Dodson, 454 U.S. 312, 318–19 (1981) (internal quotation marks omitted). Anderson
replies that private actors can be liable under § 1983 when they collaborate with state
officials, like Judge Kelley, who use “the badge of their authority” to deprive a plaintiff
of constitutional rights. See Wyatt v. Cole, 504 U.S. 158, 161 (1993). Judge Kelley is
immune from suit because his actions were judicial, see Mireles v. Waco, 502 U.S. 9, 10–12
(1991); Dawson v. Newman, 419 F.3d 656, 660–61 (7th Cir. 2005); Homola v. McNamara, 59
F.3d 647, 651 (7th Cir. 1995), but Anderson contends that the judge cloaked the other
defendants with state action. He is incorrect. In his complaint and briefs, Anderson
asserts only that Judge Kelley refused to grant a motion accusing the private defendants
of fraud.
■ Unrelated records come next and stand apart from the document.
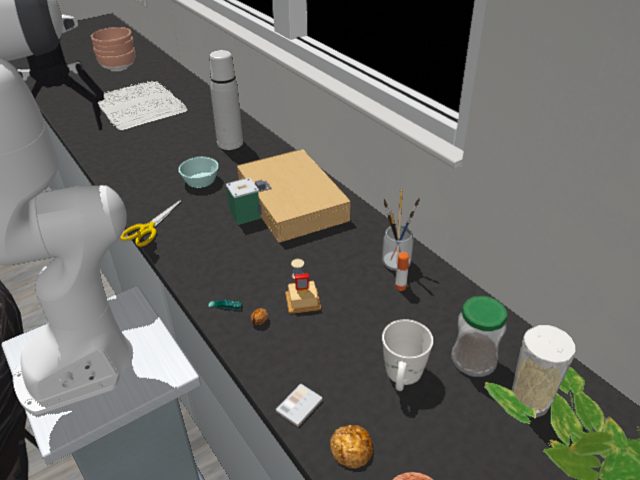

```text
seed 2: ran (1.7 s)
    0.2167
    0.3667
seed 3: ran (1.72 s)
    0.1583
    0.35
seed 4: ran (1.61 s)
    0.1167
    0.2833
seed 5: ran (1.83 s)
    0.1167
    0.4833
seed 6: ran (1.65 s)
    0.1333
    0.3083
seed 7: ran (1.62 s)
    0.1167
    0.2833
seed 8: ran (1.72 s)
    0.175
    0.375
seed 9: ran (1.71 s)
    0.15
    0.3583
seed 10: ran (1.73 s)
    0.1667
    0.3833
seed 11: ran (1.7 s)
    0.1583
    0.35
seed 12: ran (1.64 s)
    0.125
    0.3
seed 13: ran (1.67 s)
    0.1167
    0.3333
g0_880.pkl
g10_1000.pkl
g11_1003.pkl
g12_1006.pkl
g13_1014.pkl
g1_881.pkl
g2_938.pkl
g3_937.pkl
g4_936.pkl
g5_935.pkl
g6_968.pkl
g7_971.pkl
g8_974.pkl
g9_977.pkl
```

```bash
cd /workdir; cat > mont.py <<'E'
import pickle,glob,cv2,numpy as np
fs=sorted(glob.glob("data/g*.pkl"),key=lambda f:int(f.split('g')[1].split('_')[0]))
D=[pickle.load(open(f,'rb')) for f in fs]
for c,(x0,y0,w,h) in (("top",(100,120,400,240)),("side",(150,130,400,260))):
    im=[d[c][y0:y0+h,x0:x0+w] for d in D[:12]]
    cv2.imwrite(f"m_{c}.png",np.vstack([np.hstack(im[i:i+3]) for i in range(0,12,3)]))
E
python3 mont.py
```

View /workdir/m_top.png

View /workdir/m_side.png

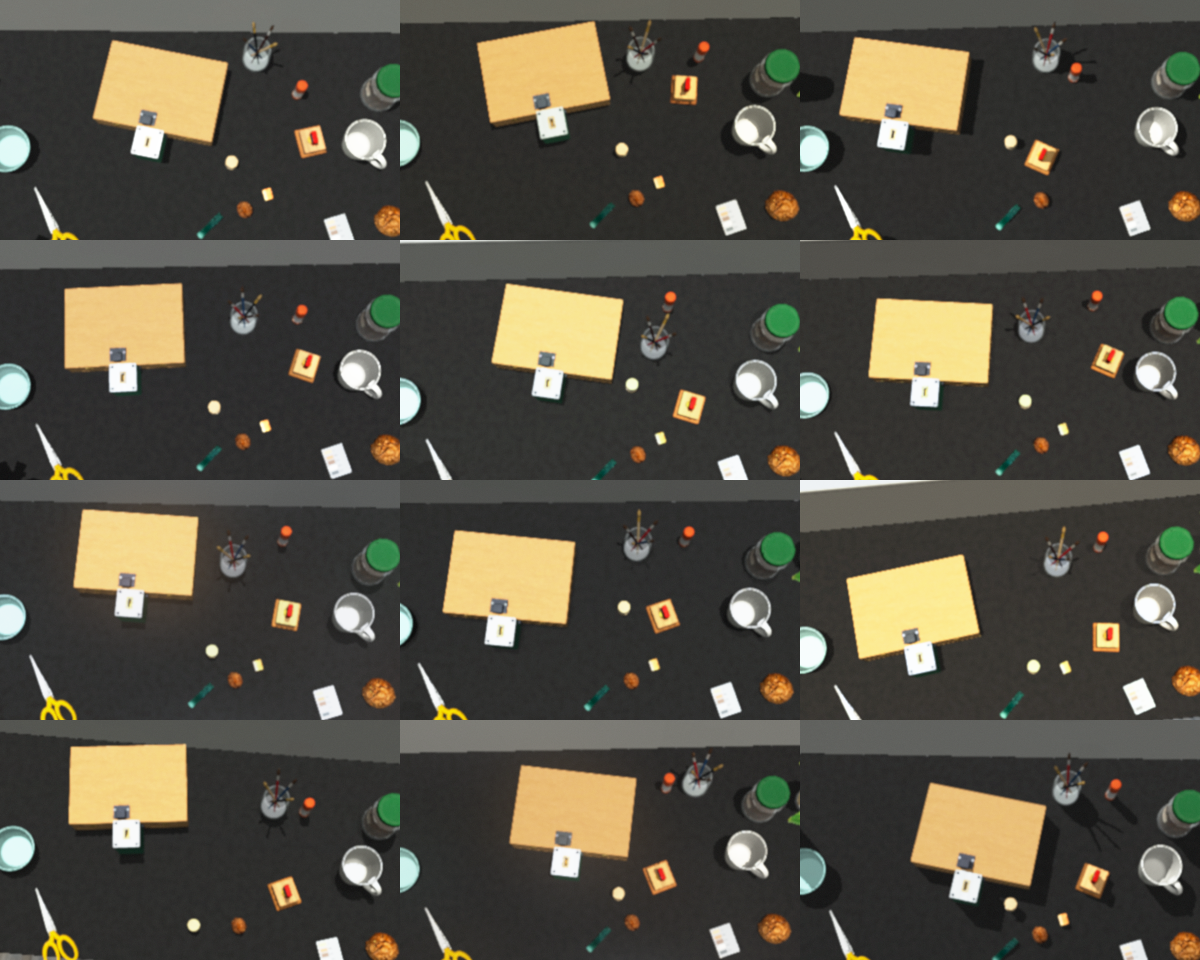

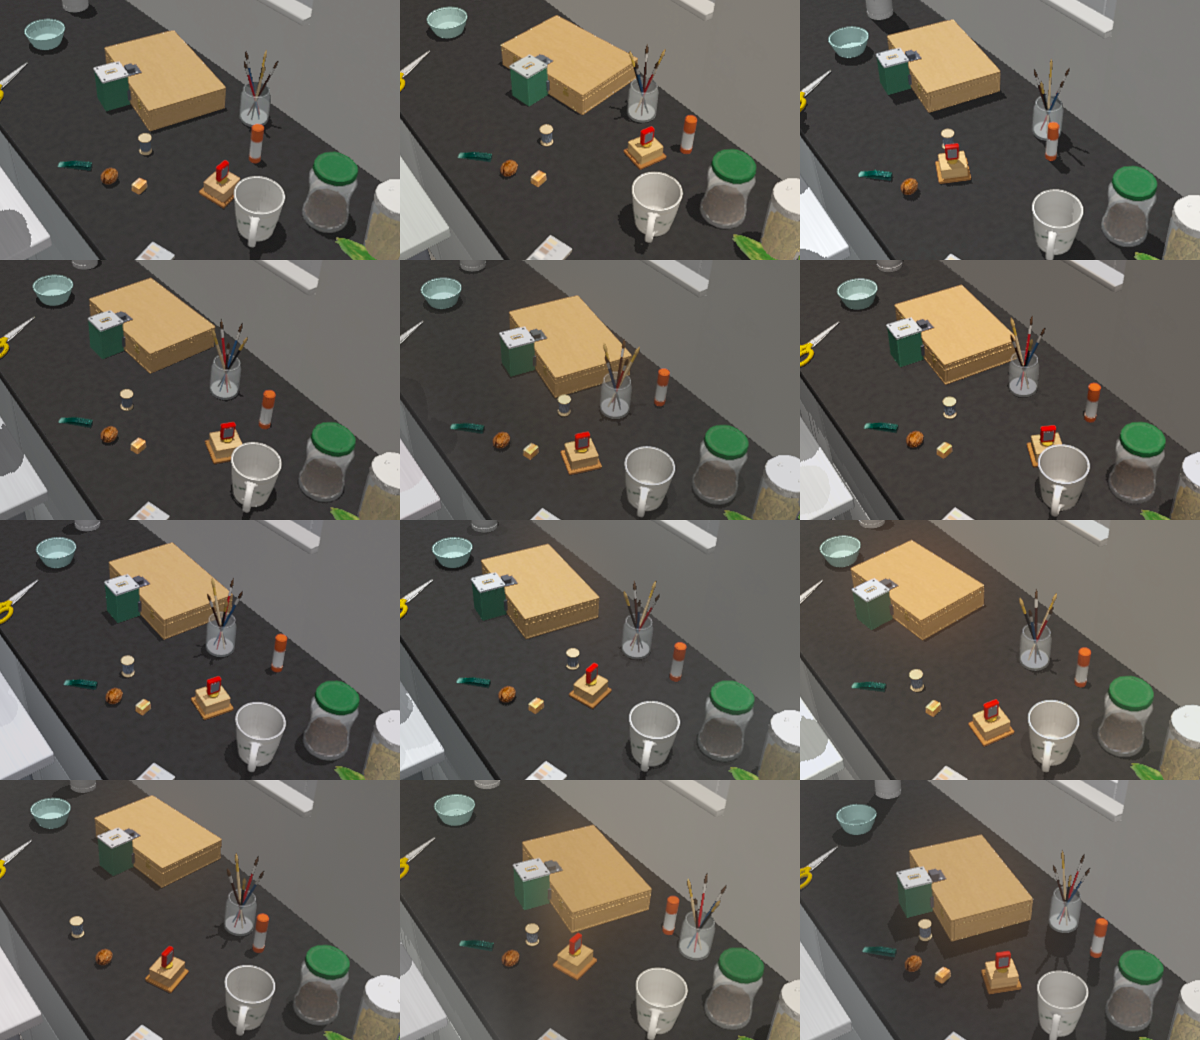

Adverse rulings do not equal wrongdoing. See Liteky v. United States, 510 U.S.
540, 555–56 (1994). Anderson infers from the absence of a favorable ruling that the judge
must have collaborated in a fraud scheme, but the inference is conclusory and violates
the particularity requirements of Federal Rule of Civil Procedure 9(b). See Borsellino v.
Goldman Sachs Grp., 477 F.3d 502, 507 (7th Cir. 2007). Thus, the § 1983 damages claims
against the private defendants fail for lack of state action.
Accordingly, the judgment dismissing this suit is AFFIRMED.